Distance. The distance one stands from another frequently conveys a non-verbal message. In some cultures it is a sign of attraction, while in others it may reflect status or the intensity of the exchange.

Orientation. People may present themselves in various ways: face-to-face, side-to-side, or even back-to-back. For example, cooperating people are likely to sit side-by-side while competitors frequently face one another.

Posture. Obviously one can be lying down, seated, or standing. These are not the elements of posture that convey messages. Are we slouched or erect ? Are our legs crossed or our arms folded ? Such postures convey a degree of formality and the degree of relaxation in the communication exchange.

Physical Contact. Shaking hands, touching, holding, embracing, pushing, or patting on the back all convey messages. They reflect an element of intimacy or a feeling of (or lack of) attraction.

Dynamic Features

Facial Expressions. A smile, frown, raised eyebrow, yawn, and sneer all convey information. Facial expressions continually change during interaction and are monitored constantly by the recipient. There is evidence that the meaning of these expressions may be similar across cultures.

Gestures. One of the most frequently observed, but least understood, cues is a hand movement. Most people use hand movements regularly when talking. While some gestures (e.g., a clenched fist) have universal meanings, most of the others are individually learned and idiosyncratic.
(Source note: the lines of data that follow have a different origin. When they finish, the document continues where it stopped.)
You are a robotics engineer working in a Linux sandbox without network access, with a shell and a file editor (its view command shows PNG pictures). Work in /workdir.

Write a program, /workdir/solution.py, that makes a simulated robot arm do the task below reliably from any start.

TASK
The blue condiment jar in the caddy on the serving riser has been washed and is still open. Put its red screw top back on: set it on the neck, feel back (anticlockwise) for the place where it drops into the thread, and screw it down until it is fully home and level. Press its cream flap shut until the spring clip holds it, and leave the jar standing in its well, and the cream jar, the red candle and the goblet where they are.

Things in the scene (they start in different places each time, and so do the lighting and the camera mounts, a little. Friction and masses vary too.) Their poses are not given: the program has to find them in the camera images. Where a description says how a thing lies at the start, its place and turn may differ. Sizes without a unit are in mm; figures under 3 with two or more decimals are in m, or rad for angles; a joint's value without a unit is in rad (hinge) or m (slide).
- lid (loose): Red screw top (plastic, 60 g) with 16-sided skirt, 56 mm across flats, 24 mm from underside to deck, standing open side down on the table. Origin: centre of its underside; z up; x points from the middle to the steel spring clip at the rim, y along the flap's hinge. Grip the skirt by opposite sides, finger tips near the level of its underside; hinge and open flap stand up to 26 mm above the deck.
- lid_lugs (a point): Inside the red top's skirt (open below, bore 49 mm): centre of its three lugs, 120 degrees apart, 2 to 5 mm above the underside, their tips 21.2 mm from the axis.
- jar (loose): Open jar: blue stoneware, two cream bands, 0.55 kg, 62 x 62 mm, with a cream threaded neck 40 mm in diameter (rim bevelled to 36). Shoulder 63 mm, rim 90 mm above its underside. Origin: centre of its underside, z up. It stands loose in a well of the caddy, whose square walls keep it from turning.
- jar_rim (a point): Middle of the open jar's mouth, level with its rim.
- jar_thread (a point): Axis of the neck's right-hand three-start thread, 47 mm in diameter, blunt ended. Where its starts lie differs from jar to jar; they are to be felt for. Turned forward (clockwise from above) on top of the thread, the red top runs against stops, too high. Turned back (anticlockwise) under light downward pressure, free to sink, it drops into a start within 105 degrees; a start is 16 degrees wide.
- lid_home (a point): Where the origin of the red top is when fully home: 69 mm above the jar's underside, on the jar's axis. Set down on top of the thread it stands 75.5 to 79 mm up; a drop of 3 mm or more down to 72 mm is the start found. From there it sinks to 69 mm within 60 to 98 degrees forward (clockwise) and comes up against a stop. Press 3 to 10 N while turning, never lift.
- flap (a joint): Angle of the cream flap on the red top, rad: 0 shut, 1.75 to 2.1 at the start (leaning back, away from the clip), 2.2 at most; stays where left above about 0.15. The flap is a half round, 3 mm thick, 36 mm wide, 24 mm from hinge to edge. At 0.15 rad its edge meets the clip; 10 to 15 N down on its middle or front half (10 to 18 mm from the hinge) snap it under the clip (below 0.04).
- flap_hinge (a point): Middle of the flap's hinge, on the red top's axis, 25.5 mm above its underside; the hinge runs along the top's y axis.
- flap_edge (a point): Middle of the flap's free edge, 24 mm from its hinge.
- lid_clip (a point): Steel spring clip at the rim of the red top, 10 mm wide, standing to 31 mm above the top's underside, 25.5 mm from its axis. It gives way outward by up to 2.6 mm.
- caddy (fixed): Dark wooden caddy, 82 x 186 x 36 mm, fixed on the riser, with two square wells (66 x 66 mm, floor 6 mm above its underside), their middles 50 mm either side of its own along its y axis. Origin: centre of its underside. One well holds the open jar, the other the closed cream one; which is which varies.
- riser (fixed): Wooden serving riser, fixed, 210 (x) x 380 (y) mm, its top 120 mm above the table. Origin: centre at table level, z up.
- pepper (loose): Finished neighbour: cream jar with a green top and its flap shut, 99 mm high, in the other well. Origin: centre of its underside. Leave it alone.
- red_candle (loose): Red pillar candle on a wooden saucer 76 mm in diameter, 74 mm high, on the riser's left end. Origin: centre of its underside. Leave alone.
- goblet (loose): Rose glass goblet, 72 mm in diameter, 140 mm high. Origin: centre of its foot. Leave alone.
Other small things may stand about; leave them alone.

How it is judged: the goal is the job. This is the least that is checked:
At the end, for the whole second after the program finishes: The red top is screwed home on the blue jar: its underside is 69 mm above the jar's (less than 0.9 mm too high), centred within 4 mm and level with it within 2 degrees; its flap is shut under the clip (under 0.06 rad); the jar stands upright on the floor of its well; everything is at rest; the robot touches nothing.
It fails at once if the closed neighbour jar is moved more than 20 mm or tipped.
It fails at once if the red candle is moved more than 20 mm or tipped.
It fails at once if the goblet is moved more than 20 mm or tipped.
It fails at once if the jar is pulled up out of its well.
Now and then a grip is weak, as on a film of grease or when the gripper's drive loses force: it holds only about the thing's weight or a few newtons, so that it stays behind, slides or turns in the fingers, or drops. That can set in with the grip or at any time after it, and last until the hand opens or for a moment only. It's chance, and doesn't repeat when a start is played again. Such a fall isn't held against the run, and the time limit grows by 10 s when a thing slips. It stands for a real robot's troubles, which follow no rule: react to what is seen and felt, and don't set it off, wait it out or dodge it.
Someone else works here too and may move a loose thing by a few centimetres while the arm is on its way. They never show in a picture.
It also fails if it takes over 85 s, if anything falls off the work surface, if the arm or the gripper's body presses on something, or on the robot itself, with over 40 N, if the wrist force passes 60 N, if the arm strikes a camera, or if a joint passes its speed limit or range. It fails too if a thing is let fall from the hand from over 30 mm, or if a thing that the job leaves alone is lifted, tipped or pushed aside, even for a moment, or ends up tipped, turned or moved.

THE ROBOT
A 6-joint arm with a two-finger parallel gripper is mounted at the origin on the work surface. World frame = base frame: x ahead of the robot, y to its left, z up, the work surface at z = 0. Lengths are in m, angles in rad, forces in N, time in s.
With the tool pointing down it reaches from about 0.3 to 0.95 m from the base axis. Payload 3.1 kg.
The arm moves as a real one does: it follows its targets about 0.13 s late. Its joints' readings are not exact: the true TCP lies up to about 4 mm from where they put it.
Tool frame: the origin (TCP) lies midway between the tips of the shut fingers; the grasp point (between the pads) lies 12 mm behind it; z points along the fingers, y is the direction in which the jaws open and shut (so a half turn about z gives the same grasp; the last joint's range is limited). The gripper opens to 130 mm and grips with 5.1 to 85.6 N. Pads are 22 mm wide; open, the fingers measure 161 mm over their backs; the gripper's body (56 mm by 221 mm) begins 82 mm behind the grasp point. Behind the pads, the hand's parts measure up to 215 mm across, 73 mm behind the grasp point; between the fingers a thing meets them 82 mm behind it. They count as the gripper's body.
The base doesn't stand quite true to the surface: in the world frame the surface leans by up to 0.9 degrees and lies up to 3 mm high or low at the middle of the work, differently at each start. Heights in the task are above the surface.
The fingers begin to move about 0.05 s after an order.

Looking. A major feature of social communication is eye contact. It can convey emotion, signal when to talk or finish, or aversion. The frequency of contact may suggest either interest or boredom.

Visual communication

Visual communication as the name suggests is communication through visual aid. It is the conveyance of ideas and information in forms that can be read or looked upon. Primarily associated with two dimensional images, it includes: signs, typography, drawing, graphic design, illustration, colour and electronic resources. It solely relies on vision. It is form of communication with visual effect. It explores the idea that a visual message with text has a greater power to inform, educate or persuade a person. It is communication by presenting information through visual form.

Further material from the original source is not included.